8. Literaturverzeichnis

  • Beenstock, M. (1985). A theory of testing for risk aversion in the foreign exchange market. Journal of Macroeconomics.
  • Cochrane, J. H. (2005). Asset Pricing. Princeton University Press.
  • Cover, T. M., & Thomas, J. A. (2006). Elements of Information Theory. Wiley-Interscience. (Für Verbindungen zu Portfoliowachstum und logarithmischen Mitteln).
  • Edlin, A. S. (2002). Siegel's Paradox. In The New Palgrave Dictionary of Economics and the Law.
  • Mallahi-Karai, K., & Safari, P. (2018). Future Exchange Rates and Siegel's Paradox.
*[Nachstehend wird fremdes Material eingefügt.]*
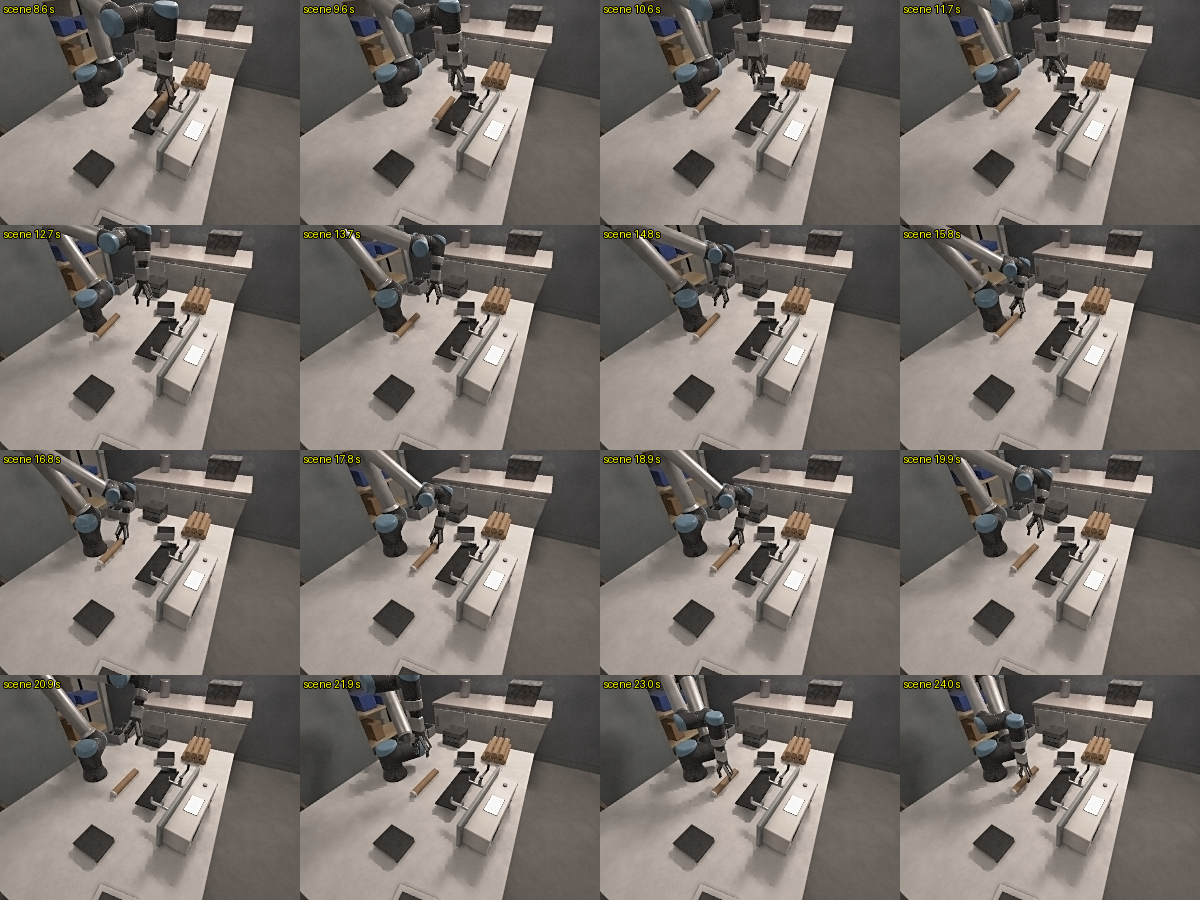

Global Finance Journal. https://doi.org/10.1016/j.gfj.2018.04.007
  • Nalebuff, B. (1989). Puzzles: A Puzzle. Journal of Economic Perspectives.
  • Obstfeld, M., & Rogoff, K. (1996). Foundations of International Macroeconomics. MIT Press.
  • Roper, D. E. (1975). The role of expected value analysis for speculative decisions in the forward currency market. Quarterly Journal of Economics.
  • Siegel, J. J. (1972). Risk, interest rates and the forward exchange. Quarterly Journal of Economics.